I wrote speeches, travelled with him, met everyone he met. Before he was President of the European Commission, he had been President of the United Nations General Assembly.

When I was with him, he was Executive President of the largest media company in Europe – RTL so after that, through him, I then worked for RTL for seven years as Head of Radio Development and then as Vice President for UK Activities.

JOHN: What did that involve?

DONNACH: Getting RTL into Channel 5 as 29% of the original investors. I said: “If we want to be a truly pan-European media group, we need to have a presence in the UK.” So I was on the board of Channel 5 when we were originally awarded the licence. RTL ended up buying out the other shareholders before recently selling it to Viacom.

I was also in the process of building a radio group for RTL in the British Isles – We had Atlantic 252 in Ireland. We bought Talk Radio. We were original investors – 15% – in XFM.

But then we were bought by German media group Bertelsmann who were only interested in television. Radio went out the window. So I left and went to Capital Radio for one year and then, with friends, we set up Absolute Radio International.

In 2003, we partnered with UTV in Northern Ireland and bought the Juice radio station in Liverpool. Then, in 2005, UTV decided to buy Talk Radio group and bought the three of us out of Juice. 

In 2006, we bought an FM station in Oxford and won a second Oxford FM licence in 2007. We leased a successful US radio station format JACK from its North American owners and Anglicised it. We aimed our first Oxfordshire station JACKfm at 25-45 year-old males. The second FM station we branded as JACK 2 Hits for a younger, mainly female audience.

There are 50+ JACKs in North America, targeting a 25-45 year old male audience. It has no presenters; it is very irreverent; it has attitude, lots of humour and is, in a way, unpolished. Everything that the rest of commercial radio is not.

Around this time, Virgin Radio was up for sale. We had national ambitions. Through RTL, I knew Times of India – the largest media company in India, who had never invested in anything outside of India. But they backed us and we got it in 2008. 

I became the CEO of Virgin Radio and we re-named the station Absolute Radio. People thought we were mad to change the name. We launched it into the teeth of a Recession. Our three core pillars were music, sport and comedy.

When we bought Virgin Radio, it had about 1.8 million listeners.
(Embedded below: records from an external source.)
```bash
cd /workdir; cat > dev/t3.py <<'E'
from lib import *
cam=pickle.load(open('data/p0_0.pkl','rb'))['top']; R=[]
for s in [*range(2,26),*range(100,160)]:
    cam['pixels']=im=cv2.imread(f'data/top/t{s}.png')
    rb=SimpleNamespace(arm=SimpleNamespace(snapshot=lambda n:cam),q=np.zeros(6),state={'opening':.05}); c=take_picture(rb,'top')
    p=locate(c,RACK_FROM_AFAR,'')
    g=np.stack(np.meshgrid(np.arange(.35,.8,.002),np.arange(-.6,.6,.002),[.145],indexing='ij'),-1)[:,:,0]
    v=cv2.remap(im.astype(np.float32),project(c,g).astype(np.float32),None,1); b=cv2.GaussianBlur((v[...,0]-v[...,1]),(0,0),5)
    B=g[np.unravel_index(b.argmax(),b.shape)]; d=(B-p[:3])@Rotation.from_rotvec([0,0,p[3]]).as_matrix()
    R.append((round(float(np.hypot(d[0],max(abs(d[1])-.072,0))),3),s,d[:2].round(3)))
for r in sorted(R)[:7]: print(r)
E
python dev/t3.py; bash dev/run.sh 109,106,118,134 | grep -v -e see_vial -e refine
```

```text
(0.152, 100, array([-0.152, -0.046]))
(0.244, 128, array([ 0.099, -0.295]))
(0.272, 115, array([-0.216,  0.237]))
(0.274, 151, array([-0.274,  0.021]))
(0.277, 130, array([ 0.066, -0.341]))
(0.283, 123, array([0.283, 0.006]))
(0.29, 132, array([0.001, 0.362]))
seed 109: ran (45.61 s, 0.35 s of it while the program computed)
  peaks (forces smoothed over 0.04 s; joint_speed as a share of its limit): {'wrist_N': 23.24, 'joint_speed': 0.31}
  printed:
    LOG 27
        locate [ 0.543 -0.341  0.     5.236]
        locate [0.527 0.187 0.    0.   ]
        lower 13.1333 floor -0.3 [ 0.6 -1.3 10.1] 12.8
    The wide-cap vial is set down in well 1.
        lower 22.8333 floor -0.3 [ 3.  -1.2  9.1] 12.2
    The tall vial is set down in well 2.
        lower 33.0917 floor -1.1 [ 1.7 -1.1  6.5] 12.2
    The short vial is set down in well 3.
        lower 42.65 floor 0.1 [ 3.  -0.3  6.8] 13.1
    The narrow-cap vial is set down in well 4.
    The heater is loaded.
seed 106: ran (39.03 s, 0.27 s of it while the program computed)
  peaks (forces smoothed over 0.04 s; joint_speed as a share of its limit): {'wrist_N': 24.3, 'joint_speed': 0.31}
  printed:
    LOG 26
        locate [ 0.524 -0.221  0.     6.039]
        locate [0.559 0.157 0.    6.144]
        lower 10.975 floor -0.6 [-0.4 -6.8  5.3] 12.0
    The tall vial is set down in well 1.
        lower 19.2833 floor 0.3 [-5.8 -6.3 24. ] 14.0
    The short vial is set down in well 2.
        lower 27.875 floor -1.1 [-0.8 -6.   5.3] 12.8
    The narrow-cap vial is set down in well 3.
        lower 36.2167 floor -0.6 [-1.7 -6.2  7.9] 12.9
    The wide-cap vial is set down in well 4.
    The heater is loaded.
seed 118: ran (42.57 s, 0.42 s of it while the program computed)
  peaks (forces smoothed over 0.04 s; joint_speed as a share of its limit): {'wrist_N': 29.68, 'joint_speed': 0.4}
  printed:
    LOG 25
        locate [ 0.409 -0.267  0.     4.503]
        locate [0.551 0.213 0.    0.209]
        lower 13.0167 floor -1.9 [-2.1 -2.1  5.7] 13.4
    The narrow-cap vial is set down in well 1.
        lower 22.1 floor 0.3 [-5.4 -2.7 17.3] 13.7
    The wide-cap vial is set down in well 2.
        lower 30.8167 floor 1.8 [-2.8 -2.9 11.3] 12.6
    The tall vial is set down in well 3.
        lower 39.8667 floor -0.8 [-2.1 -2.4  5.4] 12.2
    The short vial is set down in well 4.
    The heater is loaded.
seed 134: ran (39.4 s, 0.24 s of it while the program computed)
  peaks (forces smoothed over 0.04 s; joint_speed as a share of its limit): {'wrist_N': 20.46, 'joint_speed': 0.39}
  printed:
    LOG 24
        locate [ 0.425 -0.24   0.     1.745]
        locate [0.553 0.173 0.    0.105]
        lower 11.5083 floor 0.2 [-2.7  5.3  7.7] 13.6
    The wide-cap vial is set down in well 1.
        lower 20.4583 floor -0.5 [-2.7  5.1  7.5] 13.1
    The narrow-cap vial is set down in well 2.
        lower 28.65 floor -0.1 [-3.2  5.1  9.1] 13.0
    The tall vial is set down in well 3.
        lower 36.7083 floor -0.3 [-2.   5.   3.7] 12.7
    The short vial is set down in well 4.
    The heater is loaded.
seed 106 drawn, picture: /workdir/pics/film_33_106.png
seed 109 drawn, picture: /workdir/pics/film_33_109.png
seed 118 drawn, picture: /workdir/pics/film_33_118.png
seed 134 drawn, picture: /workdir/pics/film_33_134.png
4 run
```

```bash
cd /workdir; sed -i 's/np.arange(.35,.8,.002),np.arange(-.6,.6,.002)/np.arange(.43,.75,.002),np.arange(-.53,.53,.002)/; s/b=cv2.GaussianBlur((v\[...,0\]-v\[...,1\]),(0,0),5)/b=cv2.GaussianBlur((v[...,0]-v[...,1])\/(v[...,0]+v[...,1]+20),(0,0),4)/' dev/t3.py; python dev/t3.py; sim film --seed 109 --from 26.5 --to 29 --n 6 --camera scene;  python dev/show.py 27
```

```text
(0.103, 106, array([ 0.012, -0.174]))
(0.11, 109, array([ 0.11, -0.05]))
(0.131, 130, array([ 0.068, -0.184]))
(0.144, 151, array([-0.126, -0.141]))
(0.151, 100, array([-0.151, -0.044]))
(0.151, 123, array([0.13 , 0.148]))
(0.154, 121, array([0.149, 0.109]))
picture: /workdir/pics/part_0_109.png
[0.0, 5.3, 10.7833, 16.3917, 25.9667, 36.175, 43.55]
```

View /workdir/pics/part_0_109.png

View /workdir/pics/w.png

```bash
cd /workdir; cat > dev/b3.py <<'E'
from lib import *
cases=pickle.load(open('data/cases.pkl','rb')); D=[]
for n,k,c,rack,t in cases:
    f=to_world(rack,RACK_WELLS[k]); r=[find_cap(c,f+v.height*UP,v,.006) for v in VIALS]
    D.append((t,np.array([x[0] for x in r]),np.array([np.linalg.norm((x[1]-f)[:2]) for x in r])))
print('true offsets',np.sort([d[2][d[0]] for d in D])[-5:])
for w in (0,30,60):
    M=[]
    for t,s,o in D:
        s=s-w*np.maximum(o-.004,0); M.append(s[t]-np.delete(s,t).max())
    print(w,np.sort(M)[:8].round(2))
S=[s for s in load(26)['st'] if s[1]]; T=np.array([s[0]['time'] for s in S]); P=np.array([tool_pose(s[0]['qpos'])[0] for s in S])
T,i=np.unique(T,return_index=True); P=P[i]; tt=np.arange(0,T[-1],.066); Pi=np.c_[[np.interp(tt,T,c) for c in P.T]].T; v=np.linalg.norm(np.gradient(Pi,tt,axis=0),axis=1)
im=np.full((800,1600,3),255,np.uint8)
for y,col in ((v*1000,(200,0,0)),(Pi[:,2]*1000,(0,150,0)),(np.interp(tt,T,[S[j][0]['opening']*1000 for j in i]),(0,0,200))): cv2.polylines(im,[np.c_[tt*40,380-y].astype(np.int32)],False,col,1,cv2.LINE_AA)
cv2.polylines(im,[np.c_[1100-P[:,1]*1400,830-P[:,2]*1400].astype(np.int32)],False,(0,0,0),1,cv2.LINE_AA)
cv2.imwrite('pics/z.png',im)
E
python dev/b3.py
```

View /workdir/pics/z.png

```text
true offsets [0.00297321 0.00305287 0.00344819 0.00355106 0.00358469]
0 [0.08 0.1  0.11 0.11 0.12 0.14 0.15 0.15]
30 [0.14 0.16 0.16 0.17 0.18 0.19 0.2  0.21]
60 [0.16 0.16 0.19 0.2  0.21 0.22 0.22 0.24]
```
As Absolute Radio, we built that to close to 4 million.

As featured in the ad industry’s Campaign magazine after the Virgin Radio takeover

We made a point of live music and doing live music in unique locations, like the first rock music concert in the House of Commons. Elbow did a concert in the crypt of St Paul’s Cathedral. We closed Regent Street in London and Madness did a concert. On the comedy side, we wanted two comedy anchors – Frank Skinner on Saturday morning and Dave Gorman on Sunday morning. We brought in Ronnie Wood (of the Rolling Stones) as a presenter.

In 2016, we launched a third station in Oxfordshire on DAB only – JACK3 & Chill – a ‘chill’ station for over-50s. The same humour, the same irreverence, but calmer. Still a very wide playlist, unlike most commercial radio.

We wanted to take the JACK brand national; there was no FM spectrum available so we went DAB to launch Union JACK, which celebrates/plays the best of British music and comedy. Music and comedy are both equally important. All of the music is chosen by the audience. Our app allows people to vote songs up and down a playlist and add songs onto the playlist. To date, we have had over 22 million votes.

JOHN: So you are a franchise of the American JACK Radio…

DONNACH: No. Before we launched our two national stations, we, as it were, bought the freehold for Europe in perpetuity. It was like what we did at Virgin. We felt we needed to hold the freehold for the brand. We can launch JACK stations anywhere in Europe.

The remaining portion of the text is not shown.